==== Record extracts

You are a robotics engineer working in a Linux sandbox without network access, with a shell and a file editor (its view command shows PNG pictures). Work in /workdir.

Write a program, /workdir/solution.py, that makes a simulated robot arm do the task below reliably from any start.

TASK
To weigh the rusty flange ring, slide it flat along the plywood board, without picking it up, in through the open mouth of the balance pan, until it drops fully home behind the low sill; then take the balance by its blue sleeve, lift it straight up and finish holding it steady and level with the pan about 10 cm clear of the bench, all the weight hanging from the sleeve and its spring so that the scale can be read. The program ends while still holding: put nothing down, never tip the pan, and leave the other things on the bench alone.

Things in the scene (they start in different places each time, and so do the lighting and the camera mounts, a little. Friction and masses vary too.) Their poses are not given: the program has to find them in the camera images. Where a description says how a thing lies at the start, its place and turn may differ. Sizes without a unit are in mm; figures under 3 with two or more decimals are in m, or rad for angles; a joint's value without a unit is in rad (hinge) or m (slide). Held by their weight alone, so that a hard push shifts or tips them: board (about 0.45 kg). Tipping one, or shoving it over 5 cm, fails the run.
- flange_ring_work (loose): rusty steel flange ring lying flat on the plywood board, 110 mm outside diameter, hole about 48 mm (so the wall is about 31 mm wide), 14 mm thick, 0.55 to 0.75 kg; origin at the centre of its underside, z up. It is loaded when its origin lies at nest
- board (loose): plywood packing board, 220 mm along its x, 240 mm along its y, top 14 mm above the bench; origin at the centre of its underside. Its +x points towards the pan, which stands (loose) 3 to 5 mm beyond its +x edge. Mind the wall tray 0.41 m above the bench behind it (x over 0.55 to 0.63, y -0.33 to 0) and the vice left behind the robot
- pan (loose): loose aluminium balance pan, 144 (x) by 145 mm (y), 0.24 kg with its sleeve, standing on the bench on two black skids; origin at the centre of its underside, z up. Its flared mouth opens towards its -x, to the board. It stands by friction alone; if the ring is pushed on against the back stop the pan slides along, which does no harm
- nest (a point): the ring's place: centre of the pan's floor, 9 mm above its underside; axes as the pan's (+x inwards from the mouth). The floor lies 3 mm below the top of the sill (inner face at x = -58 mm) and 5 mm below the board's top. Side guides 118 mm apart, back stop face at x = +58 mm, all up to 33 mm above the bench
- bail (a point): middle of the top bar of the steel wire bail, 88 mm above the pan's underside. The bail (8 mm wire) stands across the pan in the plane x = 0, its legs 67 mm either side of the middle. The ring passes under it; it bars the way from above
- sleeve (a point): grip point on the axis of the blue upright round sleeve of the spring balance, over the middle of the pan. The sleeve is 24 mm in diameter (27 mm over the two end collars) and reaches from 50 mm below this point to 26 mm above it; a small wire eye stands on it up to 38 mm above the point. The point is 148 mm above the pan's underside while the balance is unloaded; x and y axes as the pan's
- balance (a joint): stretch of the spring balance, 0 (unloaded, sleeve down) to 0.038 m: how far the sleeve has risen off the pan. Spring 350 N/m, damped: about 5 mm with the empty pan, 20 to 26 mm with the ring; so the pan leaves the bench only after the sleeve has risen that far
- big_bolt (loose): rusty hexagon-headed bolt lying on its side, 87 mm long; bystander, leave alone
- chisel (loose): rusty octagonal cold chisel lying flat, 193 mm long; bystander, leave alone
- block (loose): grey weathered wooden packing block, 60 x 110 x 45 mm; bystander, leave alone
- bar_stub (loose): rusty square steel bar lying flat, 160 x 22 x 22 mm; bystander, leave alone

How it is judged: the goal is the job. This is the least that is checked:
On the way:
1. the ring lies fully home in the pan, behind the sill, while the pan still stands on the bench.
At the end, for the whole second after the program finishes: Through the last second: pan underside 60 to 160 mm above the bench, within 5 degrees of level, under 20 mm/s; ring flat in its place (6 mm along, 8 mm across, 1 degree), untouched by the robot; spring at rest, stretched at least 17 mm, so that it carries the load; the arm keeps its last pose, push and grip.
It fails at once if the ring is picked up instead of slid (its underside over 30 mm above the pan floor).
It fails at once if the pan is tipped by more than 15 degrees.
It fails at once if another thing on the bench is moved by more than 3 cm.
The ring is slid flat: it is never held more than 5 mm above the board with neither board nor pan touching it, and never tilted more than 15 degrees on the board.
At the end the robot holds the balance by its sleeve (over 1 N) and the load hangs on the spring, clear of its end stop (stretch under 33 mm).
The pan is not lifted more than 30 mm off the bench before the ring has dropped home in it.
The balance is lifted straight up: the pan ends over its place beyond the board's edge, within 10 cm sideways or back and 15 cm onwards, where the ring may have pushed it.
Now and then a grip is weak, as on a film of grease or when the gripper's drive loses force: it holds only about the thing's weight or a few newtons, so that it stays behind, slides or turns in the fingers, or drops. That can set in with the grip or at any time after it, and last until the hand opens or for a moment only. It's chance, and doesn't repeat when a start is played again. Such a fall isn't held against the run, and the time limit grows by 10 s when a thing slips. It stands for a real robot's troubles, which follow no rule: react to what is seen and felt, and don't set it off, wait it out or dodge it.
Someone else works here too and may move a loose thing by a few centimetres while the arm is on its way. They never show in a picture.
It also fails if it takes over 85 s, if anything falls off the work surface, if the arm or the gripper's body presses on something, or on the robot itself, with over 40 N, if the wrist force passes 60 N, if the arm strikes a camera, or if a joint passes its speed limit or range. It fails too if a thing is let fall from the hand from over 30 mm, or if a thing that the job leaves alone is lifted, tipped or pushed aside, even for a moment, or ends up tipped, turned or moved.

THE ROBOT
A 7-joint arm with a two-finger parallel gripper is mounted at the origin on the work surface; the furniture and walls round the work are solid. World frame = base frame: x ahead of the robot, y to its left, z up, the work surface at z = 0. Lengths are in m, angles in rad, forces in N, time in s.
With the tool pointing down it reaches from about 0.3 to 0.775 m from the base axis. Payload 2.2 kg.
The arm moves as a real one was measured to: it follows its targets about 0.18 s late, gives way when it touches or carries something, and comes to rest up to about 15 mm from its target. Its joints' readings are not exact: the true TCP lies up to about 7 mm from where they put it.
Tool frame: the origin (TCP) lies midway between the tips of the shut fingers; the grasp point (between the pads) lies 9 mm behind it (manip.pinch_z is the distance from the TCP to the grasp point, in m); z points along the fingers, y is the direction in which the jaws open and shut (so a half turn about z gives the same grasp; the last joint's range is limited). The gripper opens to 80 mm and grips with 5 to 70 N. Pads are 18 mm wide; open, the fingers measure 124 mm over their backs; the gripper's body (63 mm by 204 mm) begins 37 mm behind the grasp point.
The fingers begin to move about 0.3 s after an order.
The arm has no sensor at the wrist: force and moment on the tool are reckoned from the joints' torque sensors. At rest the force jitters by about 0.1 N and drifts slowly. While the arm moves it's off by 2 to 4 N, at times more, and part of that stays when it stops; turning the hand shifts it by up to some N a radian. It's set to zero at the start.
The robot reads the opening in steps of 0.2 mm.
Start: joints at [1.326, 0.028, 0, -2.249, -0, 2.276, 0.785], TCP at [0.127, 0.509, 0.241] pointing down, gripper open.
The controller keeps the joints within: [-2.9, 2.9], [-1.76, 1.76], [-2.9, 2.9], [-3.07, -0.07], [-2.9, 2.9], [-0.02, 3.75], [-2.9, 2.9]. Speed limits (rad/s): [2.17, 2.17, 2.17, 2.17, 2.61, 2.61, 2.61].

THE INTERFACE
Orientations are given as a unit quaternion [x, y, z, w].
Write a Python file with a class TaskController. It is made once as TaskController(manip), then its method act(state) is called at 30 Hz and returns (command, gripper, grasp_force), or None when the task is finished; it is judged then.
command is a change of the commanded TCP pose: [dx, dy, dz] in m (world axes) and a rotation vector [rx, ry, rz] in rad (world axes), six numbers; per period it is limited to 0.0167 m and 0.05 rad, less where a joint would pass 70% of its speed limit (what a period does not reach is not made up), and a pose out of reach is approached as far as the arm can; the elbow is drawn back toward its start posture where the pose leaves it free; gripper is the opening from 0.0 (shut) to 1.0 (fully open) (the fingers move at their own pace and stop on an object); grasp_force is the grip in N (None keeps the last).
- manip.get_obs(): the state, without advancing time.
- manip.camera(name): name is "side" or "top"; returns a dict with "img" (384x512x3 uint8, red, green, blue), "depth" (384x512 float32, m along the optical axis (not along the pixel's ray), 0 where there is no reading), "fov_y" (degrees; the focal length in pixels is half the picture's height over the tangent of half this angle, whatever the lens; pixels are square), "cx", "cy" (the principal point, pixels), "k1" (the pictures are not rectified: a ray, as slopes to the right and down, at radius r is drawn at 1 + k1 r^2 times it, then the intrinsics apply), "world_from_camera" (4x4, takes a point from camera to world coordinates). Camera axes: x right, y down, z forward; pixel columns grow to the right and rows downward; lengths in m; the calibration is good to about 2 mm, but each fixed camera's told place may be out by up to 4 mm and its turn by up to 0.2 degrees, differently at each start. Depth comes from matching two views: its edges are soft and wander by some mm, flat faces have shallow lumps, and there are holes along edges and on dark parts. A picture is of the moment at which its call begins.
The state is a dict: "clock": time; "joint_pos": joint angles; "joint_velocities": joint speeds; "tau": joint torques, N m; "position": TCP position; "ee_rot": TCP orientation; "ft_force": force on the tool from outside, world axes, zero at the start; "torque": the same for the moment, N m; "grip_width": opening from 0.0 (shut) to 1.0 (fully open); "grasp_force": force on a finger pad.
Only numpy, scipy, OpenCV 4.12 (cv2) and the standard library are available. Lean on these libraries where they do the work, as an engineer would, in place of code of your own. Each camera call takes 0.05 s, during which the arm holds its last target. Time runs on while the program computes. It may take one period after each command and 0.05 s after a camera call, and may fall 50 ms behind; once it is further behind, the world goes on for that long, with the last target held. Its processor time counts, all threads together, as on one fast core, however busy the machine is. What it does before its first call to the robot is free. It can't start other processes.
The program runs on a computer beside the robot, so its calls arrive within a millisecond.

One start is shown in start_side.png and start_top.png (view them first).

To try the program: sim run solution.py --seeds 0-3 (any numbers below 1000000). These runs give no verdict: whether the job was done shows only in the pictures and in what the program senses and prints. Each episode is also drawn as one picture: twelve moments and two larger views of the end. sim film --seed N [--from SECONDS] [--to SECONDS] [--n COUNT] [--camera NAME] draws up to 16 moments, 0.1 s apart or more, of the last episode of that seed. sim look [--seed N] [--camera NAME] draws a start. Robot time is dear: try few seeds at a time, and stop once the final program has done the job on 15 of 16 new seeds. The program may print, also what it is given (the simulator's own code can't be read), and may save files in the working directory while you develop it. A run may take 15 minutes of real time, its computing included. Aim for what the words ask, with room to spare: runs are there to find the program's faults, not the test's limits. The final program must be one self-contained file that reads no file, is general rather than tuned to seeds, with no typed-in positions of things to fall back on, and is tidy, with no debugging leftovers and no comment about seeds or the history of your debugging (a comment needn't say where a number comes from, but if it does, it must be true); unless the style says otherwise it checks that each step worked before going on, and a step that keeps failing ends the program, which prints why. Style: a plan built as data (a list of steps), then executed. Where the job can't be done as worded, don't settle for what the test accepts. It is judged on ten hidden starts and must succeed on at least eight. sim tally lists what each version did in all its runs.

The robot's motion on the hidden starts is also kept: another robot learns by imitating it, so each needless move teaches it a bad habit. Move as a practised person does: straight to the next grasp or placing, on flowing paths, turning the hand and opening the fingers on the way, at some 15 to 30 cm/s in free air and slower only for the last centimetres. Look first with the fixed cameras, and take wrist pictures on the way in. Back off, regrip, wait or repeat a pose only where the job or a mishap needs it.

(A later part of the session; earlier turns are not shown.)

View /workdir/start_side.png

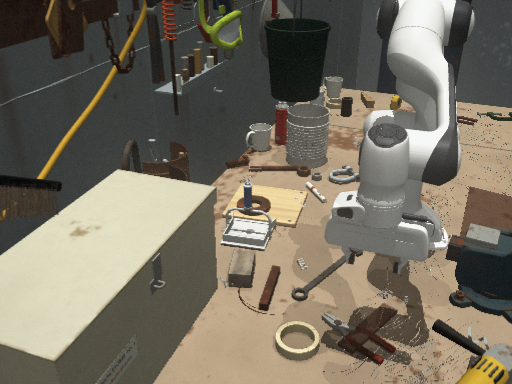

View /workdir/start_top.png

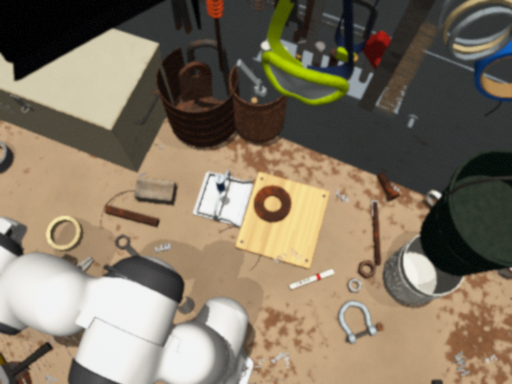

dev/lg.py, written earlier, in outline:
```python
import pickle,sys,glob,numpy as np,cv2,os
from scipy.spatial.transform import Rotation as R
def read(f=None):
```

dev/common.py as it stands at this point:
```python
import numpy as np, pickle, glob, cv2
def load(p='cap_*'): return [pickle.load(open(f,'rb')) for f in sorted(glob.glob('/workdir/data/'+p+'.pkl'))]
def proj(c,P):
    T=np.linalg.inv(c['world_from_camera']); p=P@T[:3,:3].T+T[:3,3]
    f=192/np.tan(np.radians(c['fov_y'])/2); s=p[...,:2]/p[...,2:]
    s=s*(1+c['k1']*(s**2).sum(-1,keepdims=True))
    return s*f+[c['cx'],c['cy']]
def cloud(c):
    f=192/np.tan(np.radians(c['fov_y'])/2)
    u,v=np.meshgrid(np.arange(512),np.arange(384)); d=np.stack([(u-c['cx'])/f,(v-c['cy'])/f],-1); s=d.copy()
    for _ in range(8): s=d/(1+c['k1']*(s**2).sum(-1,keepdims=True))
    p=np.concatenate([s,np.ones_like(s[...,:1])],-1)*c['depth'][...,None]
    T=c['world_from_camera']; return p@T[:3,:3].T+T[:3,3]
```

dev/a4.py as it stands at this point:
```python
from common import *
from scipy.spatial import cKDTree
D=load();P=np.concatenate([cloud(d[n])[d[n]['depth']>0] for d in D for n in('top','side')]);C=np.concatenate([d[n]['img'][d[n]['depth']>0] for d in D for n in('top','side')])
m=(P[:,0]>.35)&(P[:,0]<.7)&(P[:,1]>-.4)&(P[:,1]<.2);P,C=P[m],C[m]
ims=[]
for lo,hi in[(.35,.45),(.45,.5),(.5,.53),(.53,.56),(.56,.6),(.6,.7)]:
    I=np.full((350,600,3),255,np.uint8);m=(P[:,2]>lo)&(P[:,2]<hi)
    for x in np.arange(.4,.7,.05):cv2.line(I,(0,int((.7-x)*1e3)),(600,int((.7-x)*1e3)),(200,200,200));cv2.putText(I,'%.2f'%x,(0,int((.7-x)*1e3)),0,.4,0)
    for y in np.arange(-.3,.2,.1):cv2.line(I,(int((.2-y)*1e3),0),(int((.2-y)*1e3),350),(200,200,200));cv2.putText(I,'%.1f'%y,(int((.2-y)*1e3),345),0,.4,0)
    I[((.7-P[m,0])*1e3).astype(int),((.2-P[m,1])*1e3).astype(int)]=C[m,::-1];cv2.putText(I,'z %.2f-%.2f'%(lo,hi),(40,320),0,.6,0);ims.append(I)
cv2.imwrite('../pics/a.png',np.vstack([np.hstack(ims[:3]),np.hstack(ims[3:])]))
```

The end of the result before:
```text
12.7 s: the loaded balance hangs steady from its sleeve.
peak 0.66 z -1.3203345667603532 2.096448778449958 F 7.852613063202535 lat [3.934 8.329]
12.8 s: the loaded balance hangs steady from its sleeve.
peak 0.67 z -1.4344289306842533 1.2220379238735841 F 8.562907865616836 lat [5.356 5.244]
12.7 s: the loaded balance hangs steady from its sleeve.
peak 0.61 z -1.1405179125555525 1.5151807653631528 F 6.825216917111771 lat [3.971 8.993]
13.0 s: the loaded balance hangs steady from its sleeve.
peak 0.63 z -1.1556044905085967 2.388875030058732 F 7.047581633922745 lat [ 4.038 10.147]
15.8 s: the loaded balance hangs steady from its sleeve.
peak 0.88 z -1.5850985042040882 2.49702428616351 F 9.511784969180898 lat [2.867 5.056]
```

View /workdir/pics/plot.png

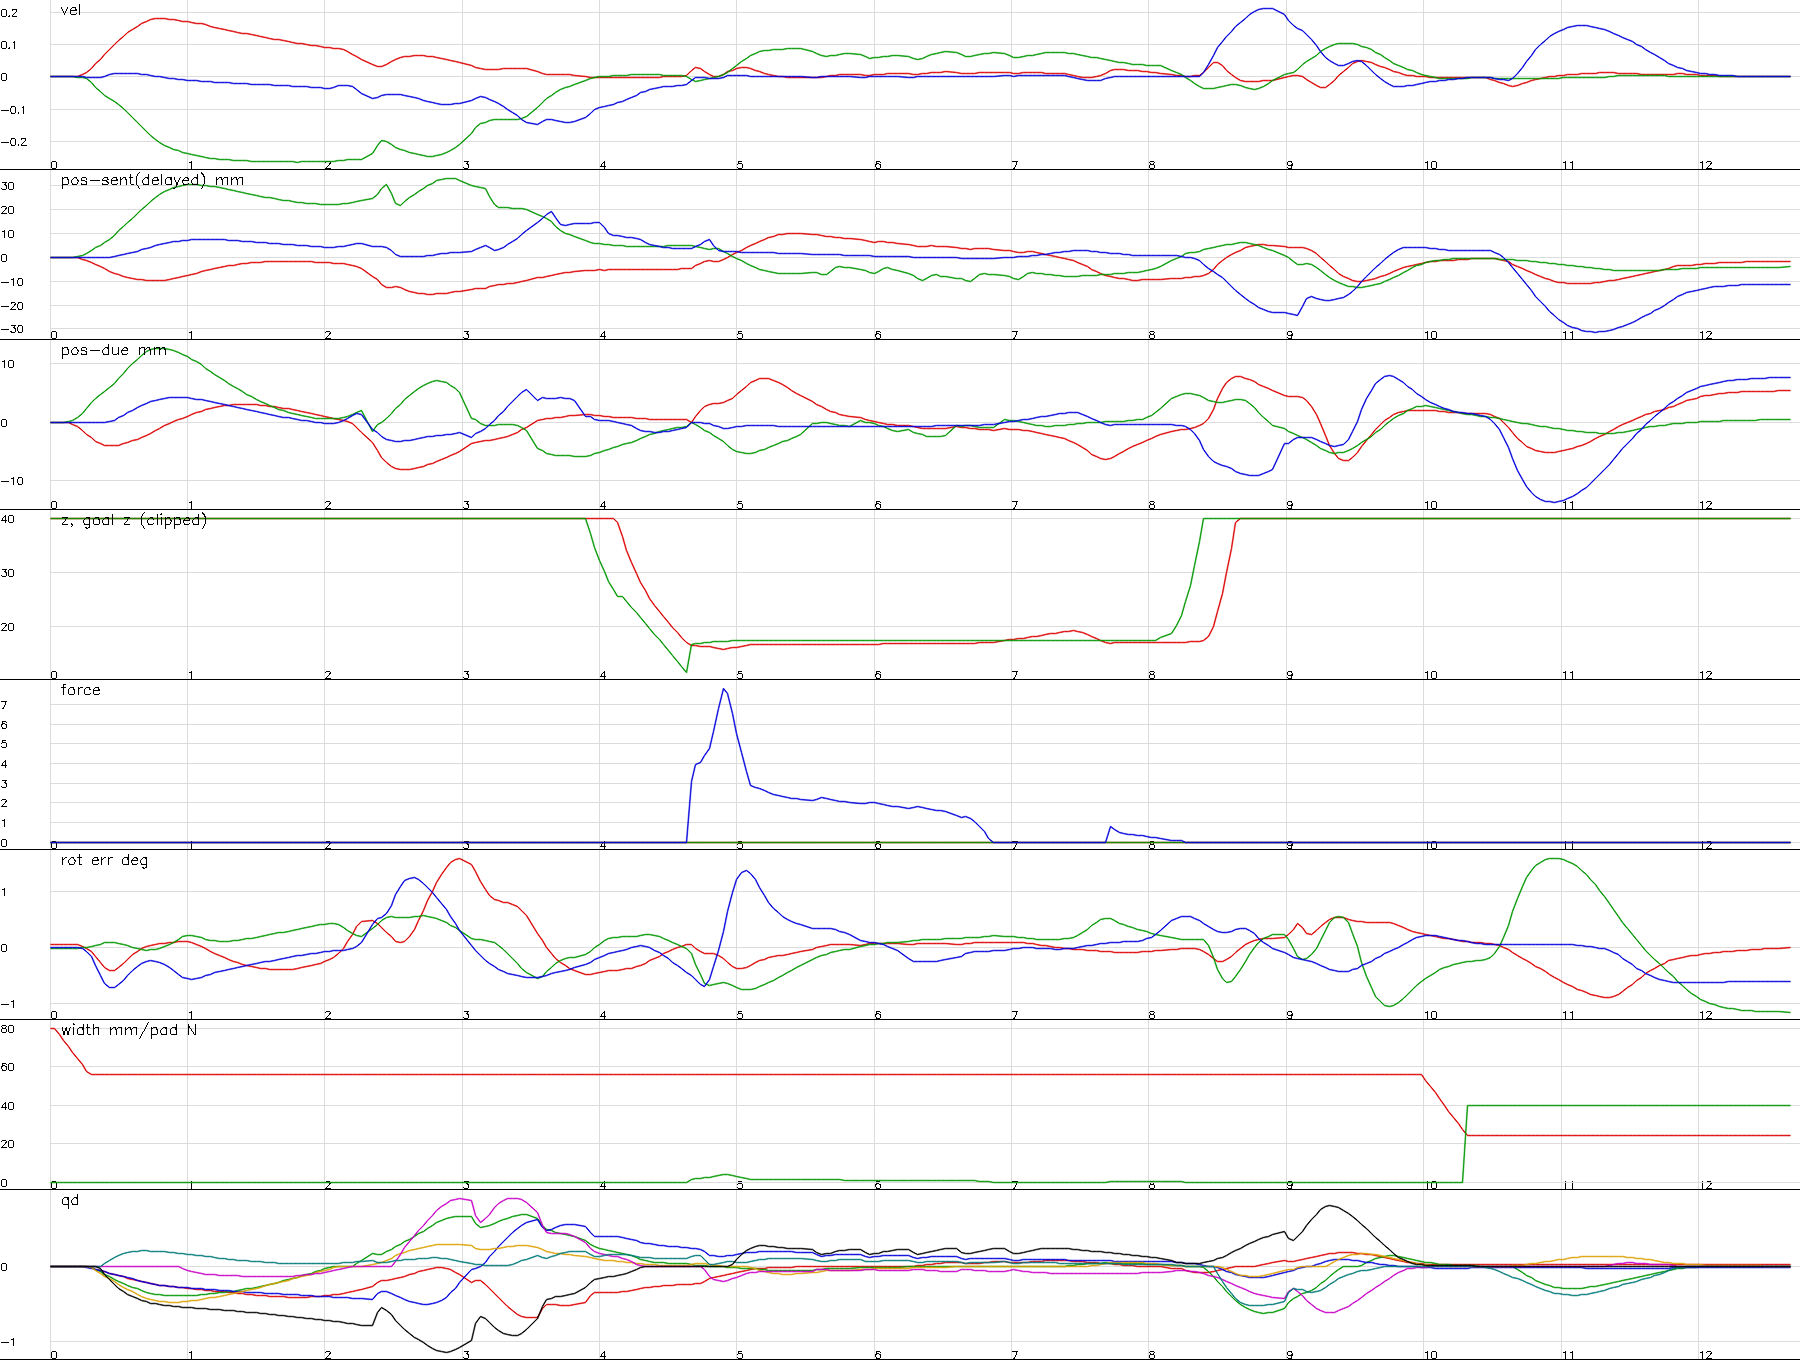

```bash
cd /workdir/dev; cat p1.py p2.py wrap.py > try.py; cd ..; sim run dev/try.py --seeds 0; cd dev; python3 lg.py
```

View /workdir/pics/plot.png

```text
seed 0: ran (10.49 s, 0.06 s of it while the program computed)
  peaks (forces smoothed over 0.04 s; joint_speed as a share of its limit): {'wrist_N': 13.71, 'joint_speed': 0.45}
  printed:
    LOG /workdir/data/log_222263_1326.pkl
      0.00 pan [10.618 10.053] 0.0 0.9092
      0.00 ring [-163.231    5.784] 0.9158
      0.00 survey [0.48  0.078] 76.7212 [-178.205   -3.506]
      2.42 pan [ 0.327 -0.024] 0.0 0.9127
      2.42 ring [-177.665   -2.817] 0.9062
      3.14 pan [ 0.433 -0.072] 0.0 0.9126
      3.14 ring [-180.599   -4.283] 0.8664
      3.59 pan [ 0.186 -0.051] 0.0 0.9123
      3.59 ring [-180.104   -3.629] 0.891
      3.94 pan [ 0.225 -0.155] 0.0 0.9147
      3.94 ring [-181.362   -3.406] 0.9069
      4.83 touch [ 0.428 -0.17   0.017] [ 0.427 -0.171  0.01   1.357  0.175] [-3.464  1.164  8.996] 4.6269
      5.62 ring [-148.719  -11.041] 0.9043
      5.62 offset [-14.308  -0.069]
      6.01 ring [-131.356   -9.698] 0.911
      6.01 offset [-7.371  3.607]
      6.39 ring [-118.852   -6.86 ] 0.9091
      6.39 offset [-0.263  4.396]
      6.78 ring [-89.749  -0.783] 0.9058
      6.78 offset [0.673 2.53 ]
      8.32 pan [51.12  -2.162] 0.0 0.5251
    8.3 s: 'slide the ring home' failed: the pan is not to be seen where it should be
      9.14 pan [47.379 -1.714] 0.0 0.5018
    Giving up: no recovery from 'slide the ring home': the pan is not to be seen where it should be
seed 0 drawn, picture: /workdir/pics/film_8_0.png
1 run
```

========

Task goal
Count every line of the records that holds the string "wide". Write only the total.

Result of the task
2